Here, unit conversion factors are 1 = \(\frac{2.54 \mathrm{~cm}}{1 \text { inch }}=\frac{1 \text { inch }}{2.54 \mathrm{~cm}}\)

Hence, required mass (in g) = 5.0 inch x 6.0 inch x 4.0 inch

\(\) = 1.76 x 10^{4} g.

Question 4.

If 6.3 g of NaHCO_{3} are added to 15.0 g of CH_{3}COOH solution, the residue is found to weigh 18.0 g. What is the mass of CO_{2} released in the reaction?

Answer:

Sum of the masses of reactants = 6.3 + 15 = 21.3 g

Sum of the masses of products = x + 18

21.3 = x +18; x = 21.3 – 18 = 3.3 g

Thus, the mass of the C02 released is 3.3 g.

Question 5.

Why is the law of Gay Lussac’s not obeyed if any reactant or product is not a gas?

Answer:

If any reactant or product is a liquid or solid, the volume occupied by them is extremely small as compared to the gas and hence, the law is not obeyed.

Question 6.

Calculate the normality of solution containing 62.3 g of hydrated copper sulphate (CuSO_{4} . 5H_{2}O) in 500 mL of solution.

Answer:

Mass of solute = 62.3 g

Equivalent mass of oxalic acid = \(\frac{249.5}{2}\) = 124.75 g

Gram equivalents of oxalic acid = \(\frac{62.3}{124.75}\) = 0.5

Volume of solution = 500 mL

Normality = \(\frac{0.5}{500}\) x 1000 = 1N

Question 7.

What is the difference between molality and molarity?

Answer:

Molality : It is defined as the number of moles of solute dissolved in 1 kg of solvent.
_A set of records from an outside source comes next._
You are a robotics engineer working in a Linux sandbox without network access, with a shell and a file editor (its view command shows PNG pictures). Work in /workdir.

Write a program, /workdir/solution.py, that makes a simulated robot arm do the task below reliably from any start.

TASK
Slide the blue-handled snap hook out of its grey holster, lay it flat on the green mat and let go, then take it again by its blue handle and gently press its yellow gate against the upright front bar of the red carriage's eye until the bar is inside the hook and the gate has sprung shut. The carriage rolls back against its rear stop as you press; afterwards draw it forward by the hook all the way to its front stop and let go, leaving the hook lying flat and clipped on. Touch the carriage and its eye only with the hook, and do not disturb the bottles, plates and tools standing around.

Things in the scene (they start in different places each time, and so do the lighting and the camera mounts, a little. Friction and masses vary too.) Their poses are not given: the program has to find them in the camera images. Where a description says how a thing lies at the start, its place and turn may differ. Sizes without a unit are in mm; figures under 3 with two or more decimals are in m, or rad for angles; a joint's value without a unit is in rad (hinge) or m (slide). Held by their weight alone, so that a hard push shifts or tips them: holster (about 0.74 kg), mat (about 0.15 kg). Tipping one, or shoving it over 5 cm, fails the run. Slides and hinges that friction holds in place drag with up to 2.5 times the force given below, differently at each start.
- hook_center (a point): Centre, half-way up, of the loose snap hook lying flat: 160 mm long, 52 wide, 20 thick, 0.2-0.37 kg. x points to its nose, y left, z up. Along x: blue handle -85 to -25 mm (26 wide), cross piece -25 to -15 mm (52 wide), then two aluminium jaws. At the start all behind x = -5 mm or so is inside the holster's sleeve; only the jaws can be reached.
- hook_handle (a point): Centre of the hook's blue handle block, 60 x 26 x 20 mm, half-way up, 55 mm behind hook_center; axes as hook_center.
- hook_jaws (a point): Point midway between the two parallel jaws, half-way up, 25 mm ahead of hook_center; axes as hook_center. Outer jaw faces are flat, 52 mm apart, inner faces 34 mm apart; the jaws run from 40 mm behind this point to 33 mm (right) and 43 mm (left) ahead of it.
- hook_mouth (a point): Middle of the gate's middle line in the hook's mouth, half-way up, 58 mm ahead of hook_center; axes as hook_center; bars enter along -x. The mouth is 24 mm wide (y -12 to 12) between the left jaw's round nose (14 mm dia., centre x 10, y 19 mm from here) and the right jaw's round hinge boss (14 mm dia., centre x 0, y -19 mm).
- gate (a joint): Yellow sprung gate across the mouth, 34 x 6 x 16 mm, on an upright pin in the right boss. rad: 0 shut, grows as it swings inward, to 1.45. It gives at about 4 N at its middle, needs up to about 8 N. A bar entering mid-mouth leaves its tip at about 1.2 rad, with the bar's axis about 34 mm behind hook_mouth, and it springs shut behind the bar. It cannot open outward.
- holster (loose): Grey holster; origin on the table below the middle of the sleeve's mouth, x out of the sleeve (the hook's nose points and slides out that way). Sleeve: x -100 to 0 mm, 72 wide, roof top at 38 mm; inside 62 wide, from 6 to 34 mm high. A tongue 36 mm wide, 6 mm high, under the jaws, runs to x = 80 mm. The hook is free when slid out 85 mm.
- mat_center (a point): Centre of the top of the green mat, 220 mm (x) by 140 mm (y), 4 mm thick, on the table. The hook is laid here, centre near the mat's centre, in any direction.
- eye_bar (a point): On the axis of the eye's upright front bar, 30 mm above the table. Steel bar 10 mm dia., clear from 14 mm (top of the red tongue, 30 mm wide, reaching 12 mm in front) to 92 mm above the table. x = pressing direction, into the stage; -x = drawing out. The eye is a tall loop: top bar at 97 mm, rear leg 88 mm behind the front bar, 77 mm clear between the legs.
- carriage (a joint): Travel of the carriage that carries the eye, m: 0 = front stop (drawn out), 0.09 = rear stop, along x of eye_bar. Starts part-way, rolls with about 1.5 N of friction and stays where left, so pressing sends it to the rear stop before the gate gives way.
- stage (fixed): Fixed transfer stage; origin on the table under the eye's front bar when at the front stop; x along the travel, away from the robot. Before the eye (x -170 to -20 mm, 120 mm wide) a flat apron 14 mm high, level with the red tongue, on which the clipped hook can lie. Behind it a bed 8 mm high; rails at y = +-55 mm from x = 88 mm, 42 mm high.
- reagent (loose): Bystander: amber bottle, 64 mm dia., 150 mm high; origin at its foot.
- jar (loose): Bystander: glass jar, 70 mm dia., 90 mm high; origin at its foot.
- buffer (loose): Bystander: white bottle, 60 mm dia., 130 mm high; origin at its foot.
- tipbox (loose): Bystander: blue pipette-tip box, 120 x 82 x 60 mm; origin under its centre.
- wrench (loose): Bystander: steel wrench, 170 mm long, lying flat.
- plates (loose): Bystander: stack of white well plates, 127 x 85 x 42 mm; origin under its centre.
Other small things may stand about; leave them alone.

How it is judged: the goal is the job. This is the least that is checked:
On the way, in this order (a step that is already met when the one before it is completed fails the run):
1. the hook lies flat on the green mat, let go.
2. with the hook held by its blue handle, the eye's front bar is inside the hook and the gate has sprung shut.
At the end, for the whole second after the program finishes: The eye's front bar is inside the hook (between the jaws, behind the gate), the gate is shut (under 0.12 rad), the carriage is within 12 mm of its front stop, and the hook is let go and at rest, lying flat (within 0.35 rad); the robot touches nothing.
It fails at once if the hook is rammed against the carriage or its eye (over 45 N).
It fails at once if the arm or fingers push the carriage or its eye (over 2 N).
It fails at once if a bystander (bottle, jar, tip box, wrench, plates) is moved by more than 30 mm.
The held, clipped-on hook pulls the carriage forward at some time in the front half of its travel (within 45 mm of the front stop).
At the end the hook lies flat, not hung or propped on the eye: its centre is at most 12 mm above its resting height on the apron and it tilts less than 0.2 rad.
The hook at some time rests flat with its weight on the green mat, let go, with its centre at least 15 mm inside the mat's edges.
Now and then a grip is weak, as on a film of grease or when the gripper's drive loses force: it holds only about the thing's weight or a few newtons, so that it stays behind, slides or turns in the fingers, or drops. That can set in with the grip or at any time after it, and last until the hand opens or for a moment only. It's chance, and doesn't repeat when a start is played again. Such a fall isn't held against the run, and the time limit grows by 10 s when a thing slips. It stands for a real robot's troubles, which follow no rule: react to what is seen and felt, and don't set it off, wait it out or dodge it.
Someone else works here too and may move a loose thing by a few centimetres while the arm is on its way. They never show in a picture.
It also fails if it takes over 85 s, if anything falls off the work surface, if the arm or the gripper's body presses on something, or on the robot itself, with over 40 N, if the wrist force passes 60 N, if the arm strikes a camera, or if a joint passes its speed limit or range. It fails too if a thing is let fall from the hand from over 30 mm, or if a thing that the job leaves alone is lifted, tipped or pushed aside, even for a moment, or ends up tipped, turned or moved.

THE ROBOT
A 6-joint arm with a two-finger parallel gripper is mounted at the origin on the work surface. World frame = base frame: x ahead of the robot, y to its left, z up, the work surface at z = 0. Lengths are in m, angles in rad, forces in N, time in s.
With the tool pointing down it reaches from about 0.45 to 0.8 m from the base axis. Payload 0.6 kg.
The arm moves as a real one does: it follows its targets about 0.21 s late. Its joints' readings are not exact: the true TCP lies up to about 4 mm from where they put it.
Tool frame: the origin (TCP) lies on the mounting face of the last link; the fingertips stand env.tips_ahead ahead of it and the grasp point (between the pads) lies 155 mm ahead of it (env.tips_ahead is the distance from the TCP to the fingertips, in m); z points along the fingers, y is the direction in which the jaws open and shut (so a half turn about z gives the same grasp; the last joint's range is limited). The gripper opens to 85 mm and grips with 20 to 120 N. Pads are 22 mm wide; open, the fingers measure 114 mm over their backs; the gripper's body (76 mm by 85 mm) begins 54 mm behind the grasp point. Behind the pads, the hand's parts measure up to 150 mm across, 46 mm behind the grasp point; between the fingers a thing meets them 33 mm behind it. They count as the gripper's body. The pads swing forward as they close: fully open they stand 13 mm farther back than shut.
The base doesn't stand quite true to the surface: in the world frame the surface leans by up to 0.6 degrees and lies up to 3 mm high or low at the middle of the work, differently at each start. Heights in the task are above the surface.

It is independent of temperature. ,

Molarity : It is defined as the number of moles of solute dissolved in 1 L of solution. It depends upon temperature because, volume of solution °c temperature.

Question 8.

How is the term material different from matter?

Answer:

Anything which has mass and occupies space is called matter. However, material corresponds to the matter which has specific use.

Question 9.

Why are the atomic masses of most of the elements fractional?

Answer:

It is because most of the elements occur in nature as a mixture of isotopes and their atomic masses are the average relative atomic masses of the isotopes depending on their abundance.

Question 10.

Volume of a solution changes with change in temperature, then, will the molality of the solution be affected by temperature? Give reason for your answer.

Answer:

No, molality of solution does not change with temperature since mass remains unaffected with temperature.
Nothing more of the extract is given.